Case Name: Roy HECK, Plaintiff-Appellant, v. James HUMPHREY, Dearborn County Prosecutor, Robert Ewbank, Attorney, and Michael Krinoph, Indiana State Police Investigator, Defendants-Appellees
Court: United States Court of Appeals for the Seventh Circuit
Jurisdiction: United States
Decision Date: 1993-07-01
Citations: 997 F.2d 355
Docket Number: No. 89-1323
Parties: Roy HECK, Plaintiff-Appellant, v. James HUMPHREY, Dearborn County Prosecutor, Robert Ewbank, Attorney, and Michael Krinoph, Indiana State Police Investigator, Defendants-Appellees.
Judges: Before CUMMINGS, POSNER, and MANION, Circuit Judges.
Reporter: Federal Reporter 2d Series
Volume: 997
Pages: 355–359

Head Matter:
Roy HECK, Plaintiff-Appellant, v. James HUMPHREY, Dearborn County Prosecutor, Robert Ewbank, Attorney, and Michael Krinoph, Indiana State Police Investigator, Defendants-Appellees.
No. 89-1323.
United States Court of Appeals, Seventh Circuit.
Submitted July 24, 1992.
Resubmitted March 1, 1993 .
Decided July 1, 1993.
Kathleen M. O’Laughlin, Keck, Mahin & Cate, Chicago, IL, for plaintiff-appellant.
David M. Wallman, Deputy Atty. Gen., Office of the Atty. Gen., Federal Litigation, Indianapolis, IN, for defendants-appellees.
Before CUMMINGS, POSNER, and MANION, Circuit Judges.
After appointment of counsel for the appellant, and receipt of supplemental briefs dealing with the issue of equitable tolling.

Opinion:
POSNER, Circuit Judge.
This pro se prisoner civil rights suit charges that the defendants engineered the plaintiffs conviction for murder by, among other wrongful conduct, the destruction of exculpatory evidence. Compensatory and punitive damages were sought. The plaintiff made no effort to exhaust his state remedies against wrongful conviction, however, and this was, as the district court ruled in dismissing the suit, a fatal omission. If, regardless of the relief sought, the plaintiff is challenging the legality of his conviction, so that if he won his case the state would be obliged to release him even if he hadn't sought that relief, the suit is classified as an application for habeas corpus and the plaintiff must exhaust his state remedies, on pain of dismissal if he fails to do so. Viens v. Daniels, 871 F.2d 1328, 1332 (7th Cir.1989); Scruggs v. Moellering, 870 F.2d 376, 379 (7th Cir.1989); Hanson v. Heckel, 791 F.2d 93 (7th Cir.1986) (per curiam). This is such a case, as the plaintiff, while not explicitly requesting that his conviction be vacated, claims that he would not have been convicted had the defendants not violated his constitutional rights. Indeed, if his conviction were proper, this suit would in all likelihood be barred by res judicata.

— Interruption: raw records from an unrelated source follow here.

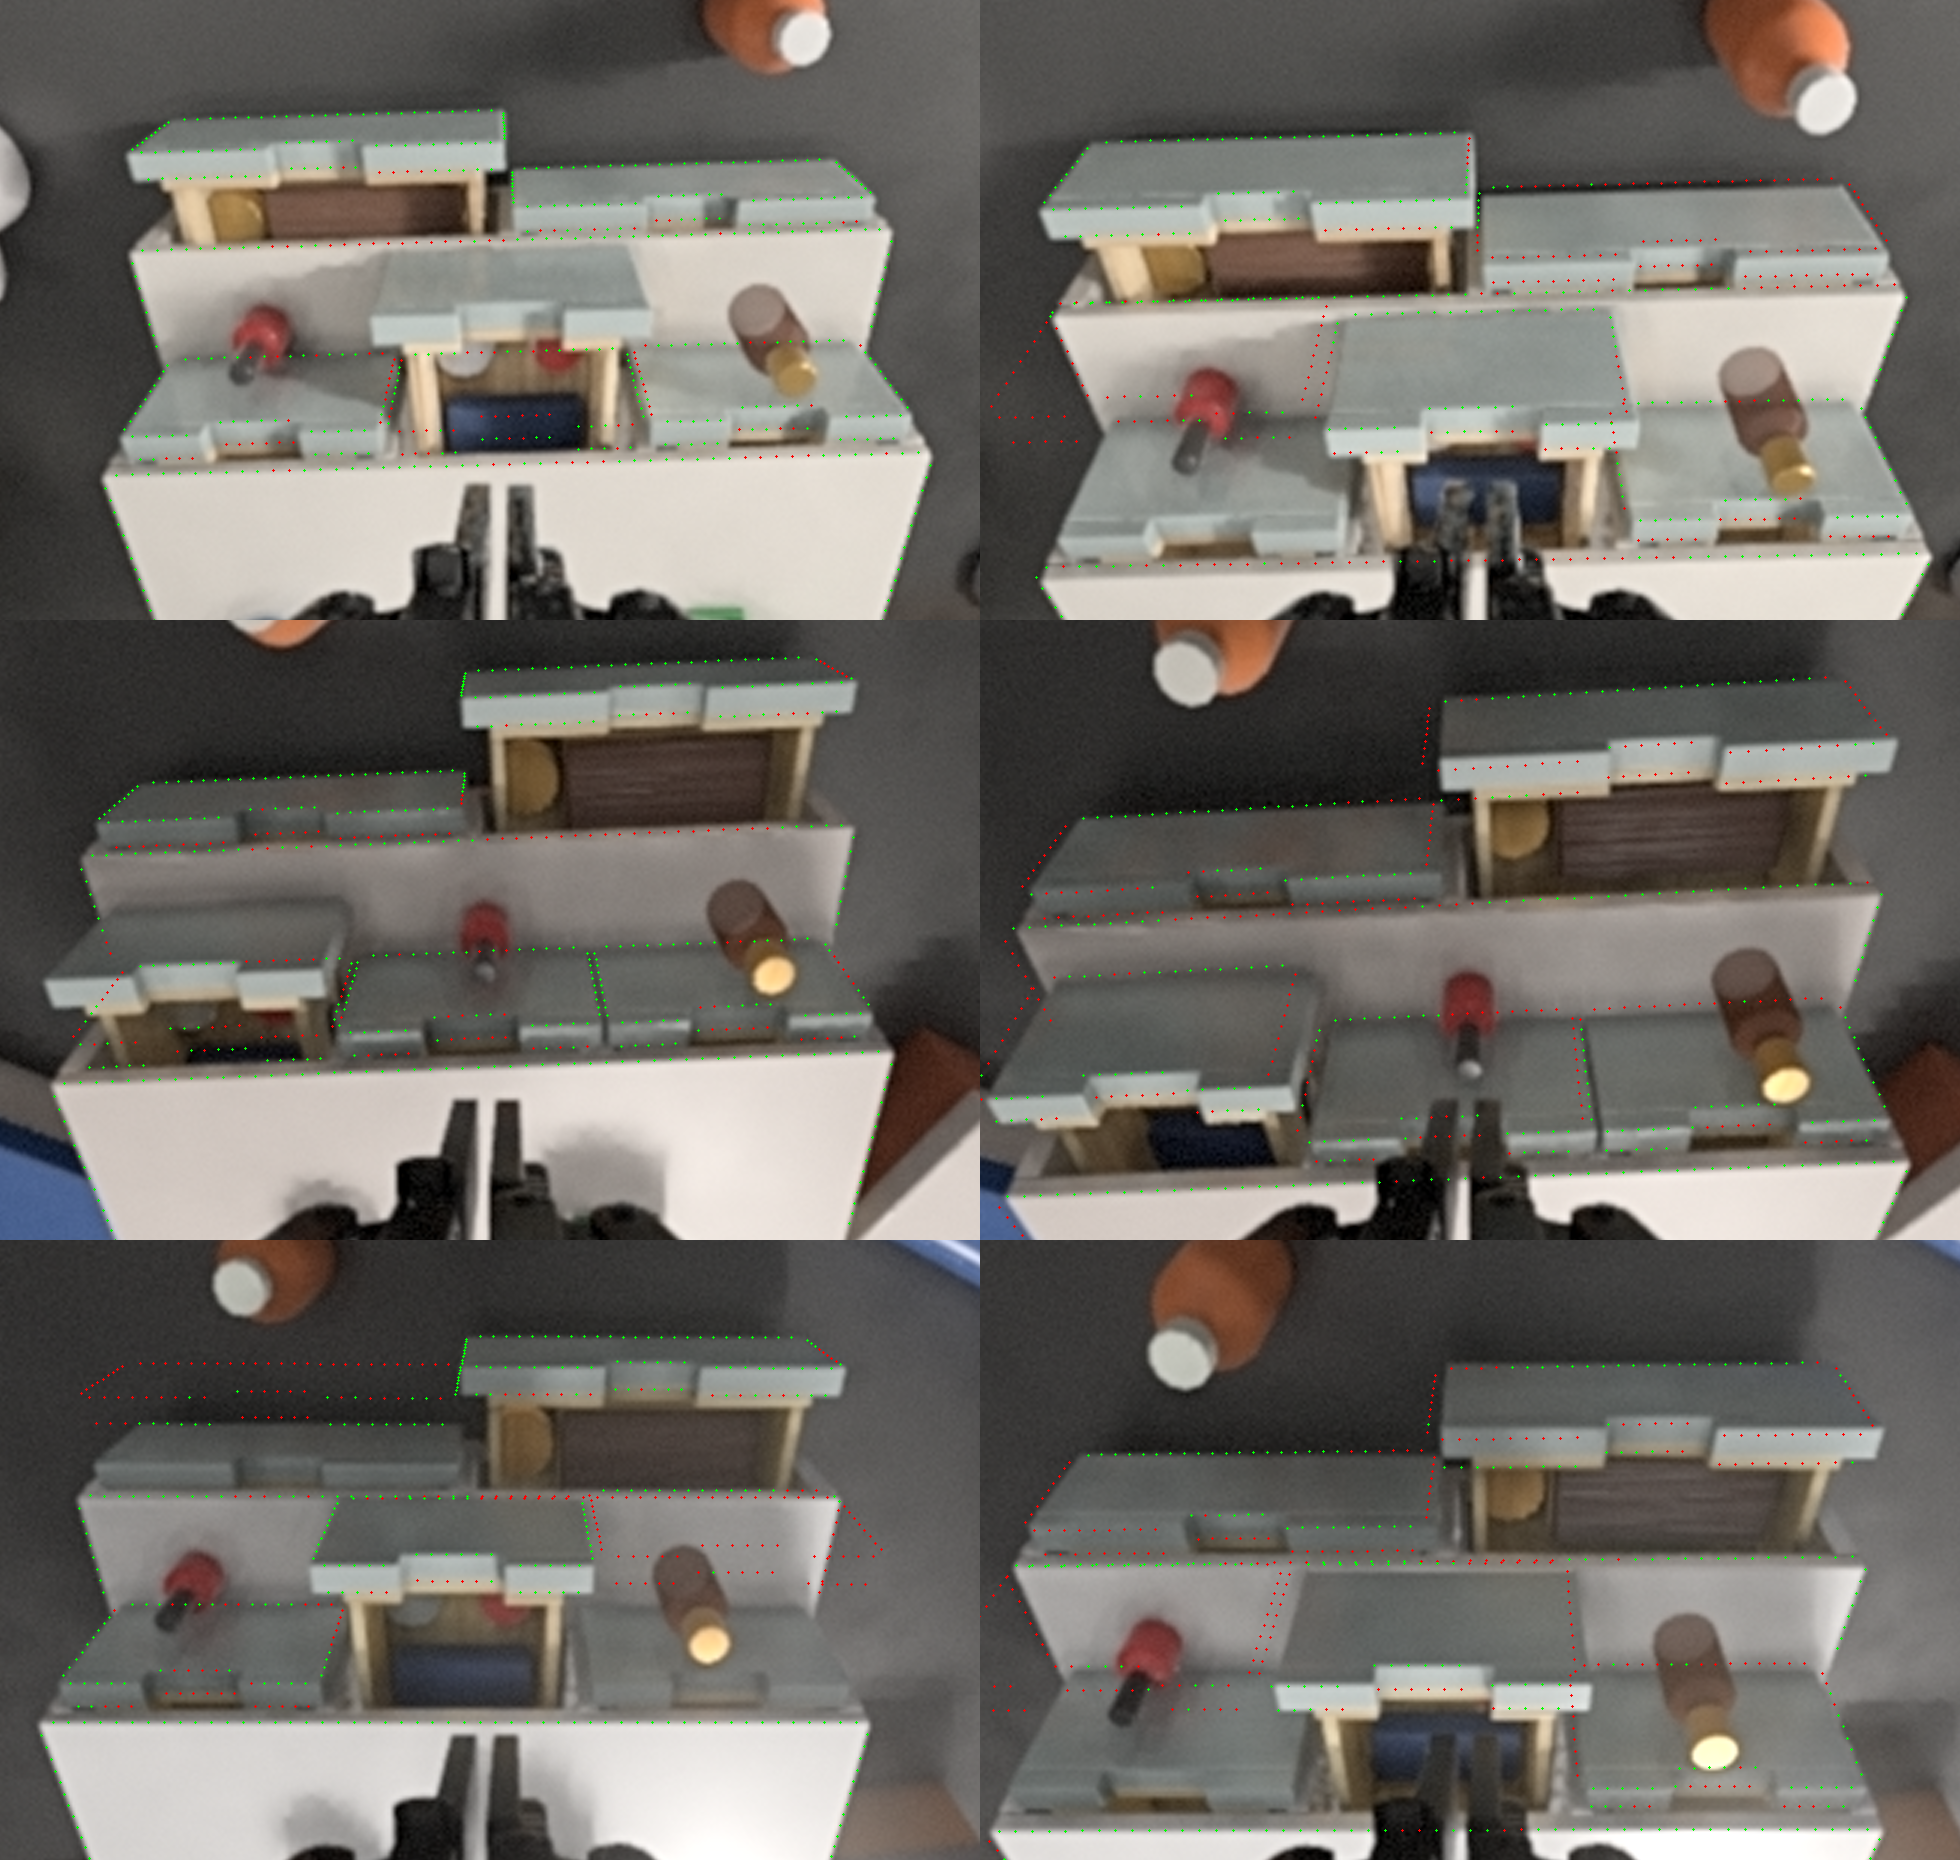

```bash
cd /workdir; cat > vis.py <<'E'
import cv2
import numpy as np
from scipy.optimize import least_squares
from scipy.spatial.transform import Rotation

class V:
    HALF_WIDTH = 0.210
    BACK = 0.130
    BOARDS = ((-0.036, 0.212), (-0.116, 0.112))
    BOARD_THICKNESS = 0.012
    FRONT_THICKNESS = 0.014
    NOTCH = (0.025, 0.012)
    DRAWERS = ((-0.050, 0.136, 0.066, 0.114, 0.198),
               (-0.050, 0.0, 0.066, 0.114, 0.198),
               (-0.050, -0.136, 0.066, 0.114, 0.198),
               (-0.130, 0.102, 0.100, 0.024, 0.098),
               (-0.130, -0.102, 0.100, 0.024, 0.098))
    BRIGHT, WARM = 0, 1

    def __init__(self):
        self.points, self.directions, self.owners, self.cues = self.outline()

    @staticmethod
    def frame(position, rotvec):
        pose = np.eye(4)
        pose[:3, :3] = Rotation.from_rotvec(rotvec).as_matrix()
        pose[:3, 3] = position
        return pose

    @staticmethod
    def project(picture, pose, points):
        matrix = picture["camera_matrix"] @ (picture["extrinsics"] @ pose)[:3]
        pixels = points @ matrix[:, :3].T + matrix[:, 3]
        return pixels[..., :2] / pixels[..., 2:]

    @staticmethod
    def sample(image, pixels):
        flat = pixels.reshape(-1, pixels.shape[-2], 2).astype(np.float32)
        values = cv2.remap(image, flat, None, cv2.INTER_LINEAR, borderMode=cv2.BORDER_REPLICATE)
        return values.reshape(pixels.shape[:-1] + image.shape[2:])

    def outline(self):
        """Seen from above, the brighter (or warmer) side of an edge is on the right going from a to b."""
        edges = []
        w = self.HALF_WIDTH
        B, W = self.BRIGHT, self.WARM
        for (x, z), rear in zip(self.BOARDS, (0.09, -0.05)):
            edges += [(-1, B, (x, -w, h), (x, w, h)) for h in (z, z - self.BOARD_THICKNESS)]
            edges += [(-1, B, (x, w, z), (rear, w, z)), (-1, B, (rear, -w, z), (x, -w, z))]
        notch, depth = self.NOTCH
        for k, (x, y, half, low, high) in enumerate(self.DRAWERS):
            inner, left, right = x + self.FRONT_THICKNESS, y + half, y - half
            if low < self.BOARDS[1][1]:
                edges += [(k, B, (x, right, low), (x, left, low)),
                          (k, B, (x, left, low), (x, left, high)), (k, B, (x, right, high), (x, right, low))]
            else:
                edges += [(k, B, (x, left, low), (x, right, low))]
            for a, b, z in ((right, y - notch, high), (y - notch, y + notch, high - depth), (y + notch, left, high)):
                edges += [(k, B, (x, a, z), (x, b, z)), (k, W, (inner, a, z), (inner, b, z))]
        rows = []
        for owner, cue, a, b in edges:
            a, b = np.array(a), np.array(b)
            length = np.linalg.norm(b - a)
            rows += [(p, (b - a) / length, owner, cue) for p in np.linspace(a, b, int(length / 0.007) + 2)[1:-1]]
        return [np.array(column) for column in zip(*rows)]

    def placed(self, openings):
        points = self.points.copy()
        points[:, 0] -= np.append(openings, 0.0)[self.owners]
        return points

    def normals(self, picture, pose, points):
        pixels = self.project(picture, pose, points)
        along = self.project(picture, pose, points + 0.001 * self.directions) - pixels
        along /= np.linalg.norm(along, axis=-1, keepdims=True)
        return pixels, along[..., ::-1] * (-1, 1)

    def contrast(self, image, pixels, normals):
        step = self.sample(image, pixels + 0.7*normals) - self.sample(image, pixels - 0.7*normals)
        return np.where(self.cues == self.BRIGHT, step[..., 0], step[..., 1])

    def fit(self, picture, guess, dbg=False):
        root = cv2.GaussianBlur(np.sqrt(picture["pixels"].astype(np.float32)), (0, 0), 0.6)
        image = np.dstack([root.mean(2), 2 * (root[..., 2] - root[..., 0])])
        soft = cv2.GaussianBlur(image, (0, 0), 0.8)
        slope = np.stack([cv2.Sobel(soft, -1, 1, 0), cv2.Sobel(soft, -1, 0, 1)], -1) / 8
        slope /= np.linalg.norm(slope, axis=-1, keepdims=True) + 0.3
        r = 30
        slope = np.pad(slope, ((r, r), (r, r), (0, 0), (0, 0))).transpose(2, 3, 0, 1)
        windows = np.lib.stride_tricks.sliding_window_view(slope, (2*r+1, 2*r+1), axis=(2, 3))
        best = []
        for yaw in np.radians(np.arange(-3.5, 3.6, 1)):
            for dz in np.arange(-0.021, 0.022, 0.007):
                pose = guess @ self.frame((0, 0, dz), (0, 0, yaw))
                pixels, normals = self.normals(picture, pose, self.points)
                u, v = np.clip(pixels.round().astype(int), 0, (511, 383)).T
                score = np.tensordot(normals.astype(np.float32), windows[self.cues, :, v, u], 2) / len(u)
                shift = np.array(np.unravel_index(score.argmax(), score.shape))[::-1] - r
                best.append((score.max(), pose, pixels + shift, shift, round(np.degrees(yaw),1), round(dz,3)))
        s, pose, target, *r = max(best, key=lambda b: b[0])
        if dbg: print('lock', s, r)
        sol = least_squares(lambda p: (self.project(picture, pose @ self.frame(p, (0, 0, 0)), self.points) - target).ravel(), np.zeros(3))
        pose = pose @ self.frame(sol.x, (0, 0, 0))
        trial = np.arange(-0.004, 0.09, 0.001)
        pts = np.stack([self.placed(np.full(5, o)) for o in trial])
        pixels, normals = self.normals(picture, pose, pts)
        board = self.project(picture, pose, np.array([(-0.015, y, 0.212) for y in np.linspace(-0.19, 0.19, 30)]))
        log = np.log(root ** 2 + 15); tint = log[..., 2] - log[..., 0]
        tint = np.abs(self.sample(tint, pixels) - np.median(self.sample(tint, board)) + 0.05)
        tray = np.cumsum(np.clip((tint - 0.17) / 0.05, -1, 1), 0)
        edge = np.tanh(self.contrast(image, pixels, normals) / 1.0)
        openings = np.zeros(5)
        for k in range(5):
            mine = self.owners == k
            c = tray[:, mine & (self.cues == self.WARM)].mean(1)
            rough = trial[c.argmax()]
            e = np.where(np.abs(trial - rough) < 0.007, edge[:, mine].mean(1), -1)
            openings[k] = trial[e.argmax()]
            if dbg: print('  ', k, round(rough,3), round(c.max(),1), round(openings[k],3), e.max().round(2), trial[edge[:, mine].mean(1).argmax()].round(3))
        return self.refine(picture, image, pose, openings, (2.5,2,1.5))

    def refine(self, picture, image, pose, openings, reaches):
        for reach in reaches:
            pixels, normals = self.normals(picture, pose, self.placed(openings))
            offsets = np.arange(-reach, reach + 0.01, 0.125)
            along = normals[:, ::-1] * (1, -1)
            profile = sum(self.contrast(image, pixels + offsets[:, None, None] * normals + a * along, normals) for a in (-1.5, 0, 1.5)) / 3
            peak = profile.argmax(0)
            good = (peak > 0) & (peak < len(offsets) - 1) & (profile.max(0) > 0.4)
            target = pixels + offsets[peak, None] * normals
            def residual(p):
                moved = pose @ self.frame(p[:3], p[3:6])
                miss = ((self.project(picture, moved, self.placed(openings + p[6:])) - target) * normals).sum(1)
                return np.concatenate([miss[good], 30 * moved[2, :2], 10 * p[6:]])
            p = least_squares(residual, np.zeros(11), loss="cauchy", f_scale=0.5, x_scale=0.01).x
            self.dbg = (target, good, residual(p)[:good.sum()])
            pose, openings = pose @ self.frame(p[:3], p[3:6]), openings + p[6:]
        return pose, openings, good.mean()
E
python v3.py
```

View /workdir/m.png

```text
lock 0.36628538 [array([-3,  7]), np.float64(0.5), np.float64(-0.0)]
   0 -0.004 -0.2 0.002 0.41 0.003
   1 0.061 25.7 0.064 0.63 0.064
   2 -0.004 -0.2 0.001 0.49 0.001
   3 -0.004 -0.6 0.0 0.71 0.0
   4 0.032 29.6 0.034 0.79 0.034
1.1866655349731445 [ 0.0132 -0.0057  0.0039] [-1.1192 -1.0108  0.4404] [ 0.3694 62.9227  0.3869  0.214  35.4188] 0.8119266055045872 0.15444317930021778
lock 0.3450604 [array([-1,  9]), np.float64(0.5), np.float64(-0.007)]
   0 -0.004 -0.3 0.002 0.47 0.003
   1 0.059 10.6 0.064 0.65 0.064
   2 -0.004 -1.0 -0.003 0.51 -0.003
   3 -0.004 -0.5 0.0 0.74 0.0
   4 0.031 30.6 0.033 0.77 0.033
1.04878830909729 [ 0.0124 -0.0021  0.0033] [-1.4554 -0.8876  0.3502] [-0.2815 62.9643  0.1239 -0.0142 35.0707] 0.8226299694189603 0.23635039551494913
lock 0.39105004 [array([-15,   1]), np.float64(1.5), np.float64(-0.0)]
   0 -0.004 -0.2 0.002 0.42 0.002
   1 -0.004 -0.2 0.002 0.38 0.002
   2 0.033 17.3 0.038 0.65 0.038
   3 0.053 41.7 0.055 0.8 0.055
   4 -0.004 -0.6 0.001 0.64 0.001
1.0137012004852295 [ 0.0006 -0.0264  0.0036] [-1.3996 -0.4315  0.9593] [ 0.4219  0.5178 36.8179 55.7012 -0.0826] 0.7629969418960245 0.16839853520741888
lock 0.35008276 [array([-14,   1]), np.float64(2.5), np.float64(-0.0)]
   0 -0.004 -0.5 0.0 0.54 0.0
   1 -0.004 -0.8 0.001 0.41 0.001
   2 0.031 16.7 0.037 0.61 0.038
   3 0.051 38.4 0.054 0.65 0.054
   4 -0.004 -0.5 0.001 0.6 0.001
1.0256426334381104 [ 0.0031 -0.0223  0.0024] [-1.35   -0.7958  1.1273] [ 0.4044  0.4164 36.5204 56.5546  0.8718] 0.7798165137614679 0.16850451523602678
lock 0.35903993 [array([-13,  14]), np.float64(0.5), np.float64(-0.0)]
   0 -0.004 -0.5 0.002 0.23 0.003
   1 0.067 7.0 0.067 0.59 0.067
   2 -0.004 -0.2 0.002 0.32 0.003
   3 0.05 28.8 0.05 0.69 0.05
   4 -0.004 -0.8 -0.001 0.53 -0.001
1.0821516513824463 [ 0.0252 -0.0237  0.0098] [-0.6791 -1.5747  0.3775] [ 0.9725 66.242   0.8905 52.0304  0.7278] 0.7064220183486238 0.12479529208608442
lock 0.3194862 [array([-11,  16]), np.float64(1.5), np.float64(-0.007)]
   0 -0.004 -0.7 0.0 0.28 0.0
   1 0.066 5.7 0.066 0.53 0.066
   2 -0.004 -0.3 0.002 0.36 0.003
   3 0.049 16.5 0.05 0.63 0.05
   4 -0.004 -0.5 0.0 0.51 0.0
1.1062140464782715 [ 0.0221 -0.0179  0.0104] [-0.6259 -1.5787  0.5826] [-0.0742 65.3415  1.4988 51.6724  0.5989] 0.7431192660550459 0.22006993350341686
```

The difficult question is whether the suit should have been stayed rather than dismissed lest the plaintiff be prevented by the statute of limitations from refiling it after he exhausts his state remedies. The defendants' alleged misconduct took place in 1987 and the applicable statute of limitations is only two years and is not tolled by a plaintiffs imprisonment. Ind.Code § 34-1-2-2, 34-1-67-1(6); Owens v. Okure, 488 U.S. 235, 109 S.Ct. 573, 102 L.Ed.2d 594 (1989); Bailey v. Faulkner, 765 F.2d 102 (7th Cir.1985). So if we affirm the dismissal of his suit, and Heck should later refile after exhausting his state remedies, he will be met by a defense of statute of limitations (though, as we shall see, other state tolling doctrines may be available to him). In these circumstances several decisions of other circuits hold that the district court should stay rather than dismiss the suit. Jewell v. County of Nassau, 917 F.2d 738 (2d Cir.1990) (per curiam); Young v. Kenny, 907 F.2d 874, 878 (9th Cir.1990); Offet v. Solem, 823 F.2d 1256, 1258 n. 2 (8th Cir.1987); Richardson v. Fleming, 651 F.2d 366, 373 (5th Cir.1981). We respectfully disagree. Such an approach gives inadequate weight to the policy of the statute of limitations, which is to bar stale suits. Should Heck dawdle in exhausting his state remedies, this suit might resume almost a decade after the statute of limitations had expired.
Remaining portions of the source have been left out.